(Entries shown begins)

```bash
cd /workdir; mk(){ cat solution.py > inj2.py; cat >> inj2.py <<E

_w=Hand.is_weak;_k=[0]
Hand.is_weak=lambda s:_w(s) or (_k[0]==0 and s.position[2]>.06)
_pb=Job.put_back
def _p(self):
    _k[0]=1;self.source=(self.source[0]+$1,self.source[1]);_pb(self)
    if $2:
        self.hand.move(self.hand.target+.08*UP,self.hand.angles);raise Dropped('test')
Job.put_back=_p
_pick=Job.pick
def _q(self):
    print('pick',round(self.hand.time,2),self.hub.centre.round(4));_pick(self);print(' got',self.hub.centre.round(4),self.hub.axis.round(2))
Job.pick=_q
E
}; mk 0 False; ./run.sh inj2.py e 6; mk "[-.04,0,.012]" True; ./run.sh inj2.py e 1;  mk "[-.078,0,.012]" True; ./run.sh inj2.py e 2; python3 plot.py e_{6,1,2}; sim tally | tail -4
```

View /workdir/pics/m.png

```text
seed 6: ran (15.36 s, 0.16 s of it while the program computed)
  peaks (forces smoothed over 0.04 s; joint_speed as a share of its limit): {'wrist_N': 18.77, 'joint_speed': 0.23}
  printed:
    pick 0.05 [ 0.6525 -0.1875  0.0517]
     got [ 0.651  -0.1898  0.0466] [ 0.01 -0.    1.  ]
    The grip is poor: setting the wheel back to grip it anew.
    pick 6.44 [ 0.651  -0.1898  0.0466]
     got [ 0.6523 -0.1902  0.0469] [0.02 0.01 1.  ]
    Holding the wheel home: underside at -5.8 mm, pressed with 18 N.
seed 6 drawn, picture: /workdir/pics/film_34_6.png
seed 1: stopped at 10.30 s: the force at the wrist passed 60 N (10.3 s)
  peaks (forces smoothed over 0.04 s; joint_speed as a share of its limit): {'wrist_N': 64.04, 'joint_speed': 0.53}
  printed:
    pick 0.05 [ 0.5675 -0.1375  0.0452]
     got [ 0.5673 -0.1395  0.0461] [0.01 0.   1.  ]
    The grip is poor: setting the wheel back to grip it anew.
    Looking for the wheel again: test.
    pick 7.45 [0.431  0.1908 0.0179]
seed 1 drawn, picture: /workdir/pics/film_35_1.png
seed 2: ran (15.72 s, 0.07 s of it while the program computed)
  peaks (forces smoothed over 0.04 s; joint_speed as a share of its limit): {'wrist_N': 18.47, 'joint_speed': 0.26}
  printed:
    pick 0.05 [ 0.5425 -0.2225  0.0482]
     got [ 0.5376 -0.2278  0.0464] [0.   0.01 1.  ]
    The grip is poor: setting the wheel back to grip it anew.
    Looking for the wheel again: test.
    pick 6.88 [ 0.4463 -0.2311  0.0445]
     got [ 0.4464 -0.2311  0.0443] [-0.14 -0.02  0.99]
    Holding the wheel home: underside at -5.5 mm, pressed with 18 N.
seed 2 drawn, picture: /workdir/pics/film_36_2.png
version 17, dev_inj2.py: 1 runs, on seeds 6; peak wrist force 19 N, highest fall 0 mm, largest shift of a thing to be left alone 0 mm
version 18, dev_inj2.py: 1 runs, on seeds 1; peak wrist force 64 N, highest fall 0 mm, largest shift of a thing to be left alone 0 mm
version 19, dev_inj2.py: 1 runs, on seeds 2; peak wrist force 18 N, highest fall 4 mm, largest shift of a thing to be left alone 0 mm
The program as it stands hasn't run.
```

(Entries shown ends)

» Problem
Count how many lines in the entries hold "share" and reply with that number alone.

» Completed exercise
3